The belief which thus survived among the civilised Greeks of the age of the Despots is shared still by Fijis and Karens, and was derived by all in common from early ancestors of like faith with the founders of Ogbury round barrow. The weapons were broken and the clothes burnt, to liberate their ghosts into the world of spirits, just as now, in Fiji, knives and axes have their spiritual counterparts, which can only be released when the material shape is destroyed or purified by the action of fire. Everything, in such a state, is supposed to possess a soul of its own; and the fire is the chosen mode for setting the soul free from all clogging earthly impurities. So till yesterday, in the rite of suttee, the Hindoo widow immolated herself upon her husband's pyre, in order that her spirit might follow him unhampered to the world of ghosts whither he was bound. Thus the twin barrows on Ogbury hillside bridge over for us two vast epochs of human culture, both now so remote as to merge together mentally to the casual eyes of modern observers, but yet in reality marking in their very shape and disposition an immense, long, and slow advance of human reason.
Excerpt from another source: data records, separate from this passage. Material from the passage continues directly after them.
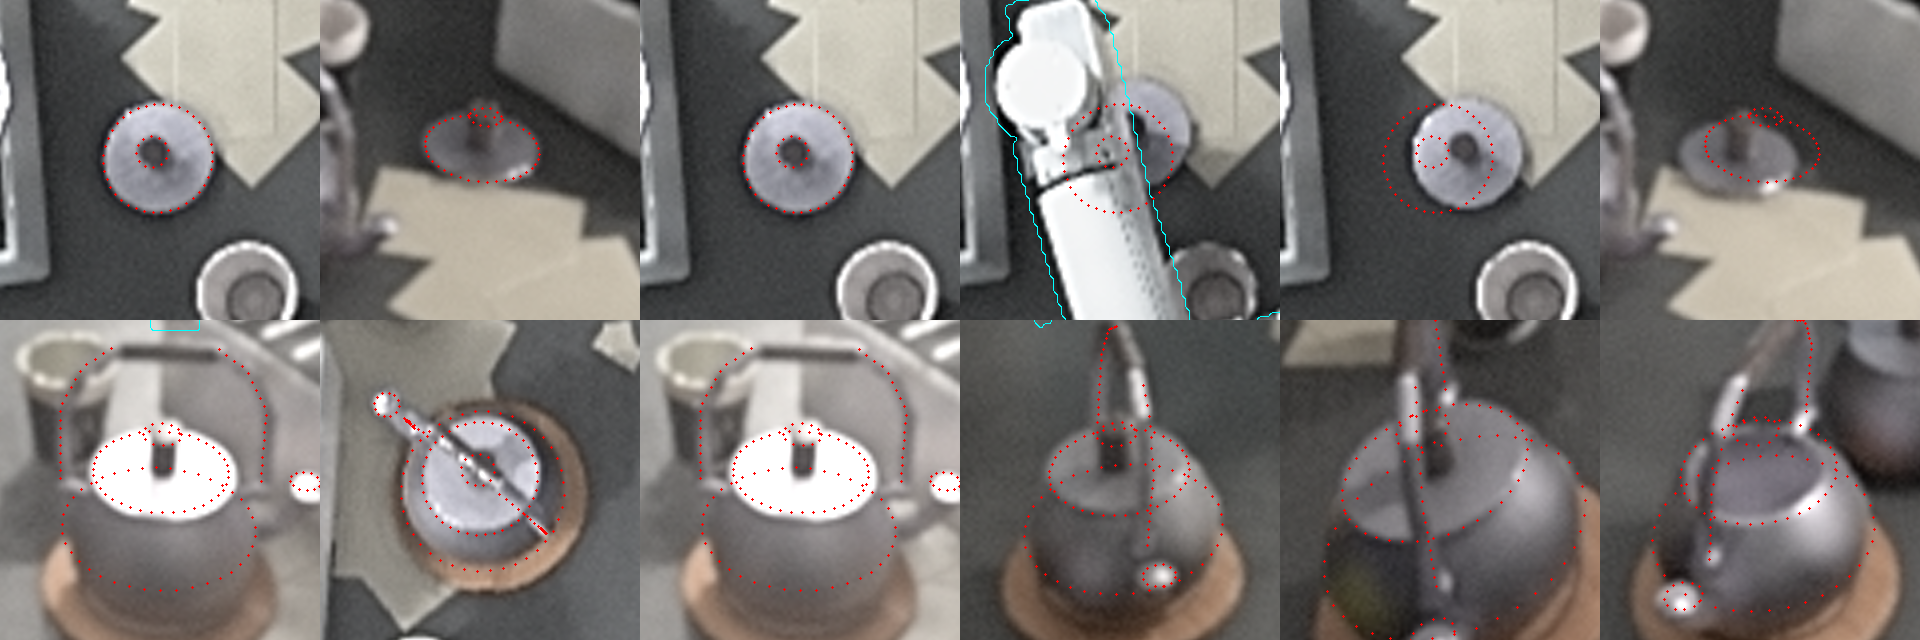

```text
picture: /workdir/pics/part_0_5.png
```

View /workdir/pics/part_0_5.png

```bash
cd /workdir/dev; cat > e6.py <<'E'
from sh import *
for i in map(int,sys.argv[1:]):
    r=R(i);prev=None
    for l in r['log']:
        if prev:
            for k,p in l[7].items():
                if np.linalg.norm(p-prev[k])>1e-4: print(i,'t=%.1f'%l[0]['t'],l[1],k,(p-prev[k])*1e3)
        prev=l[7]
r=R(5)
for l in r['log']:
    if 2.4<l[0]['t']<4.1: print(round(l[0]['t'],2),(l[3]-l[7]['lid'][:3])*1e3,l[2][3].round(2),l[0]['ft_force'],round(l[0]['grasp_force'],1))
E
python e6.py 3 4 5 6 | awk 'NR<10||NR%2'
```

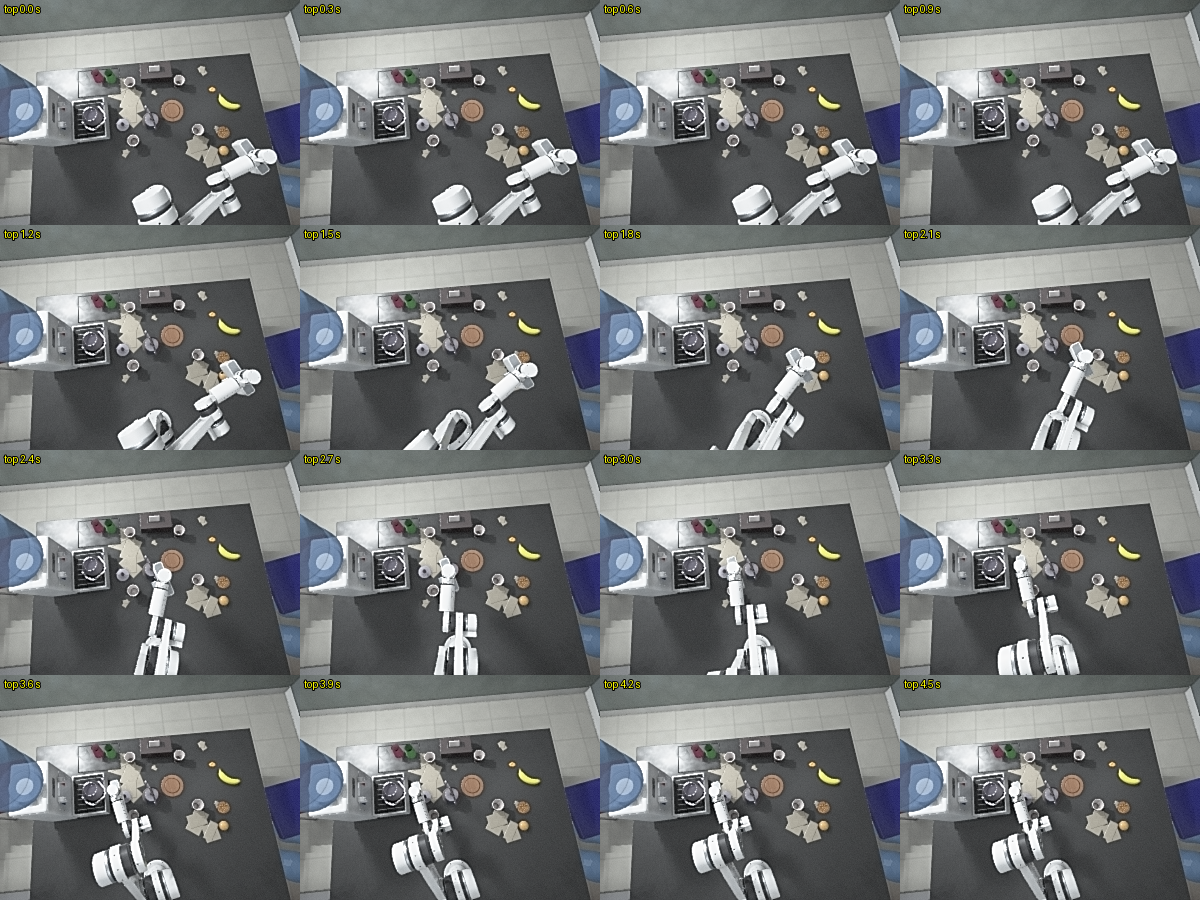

For just as the long barrow answers in form to the buried human corpse and the chambered hut that surrounds and encloses it, so does the round barrow answer in form to the urn containing the calcined ashes of the cremated barbarian. And is it not a suggestive fact that when we turn to the little graveyard by the church below we find the Christian belief in the resurrection of the body, as opposed to the pagan belief in the immortality of the soul, once more bringing us back to the small oblong mound which is after all but the dwarfed and humbler modern representative of the long barrow? So deep is the connection between that familiar shape and the practice of inhumation that the dwarf long barrow seems everywhere to have come into use again throughout all Europe, after whole centuries of continued cremation, as the natural concomitant and necessary mark of Christian burial.

This is what I would have said, if I had been asked, at Ogbury Barrows. But I wasn't asked; so I devoted myself instead to psychological research, and said nothing.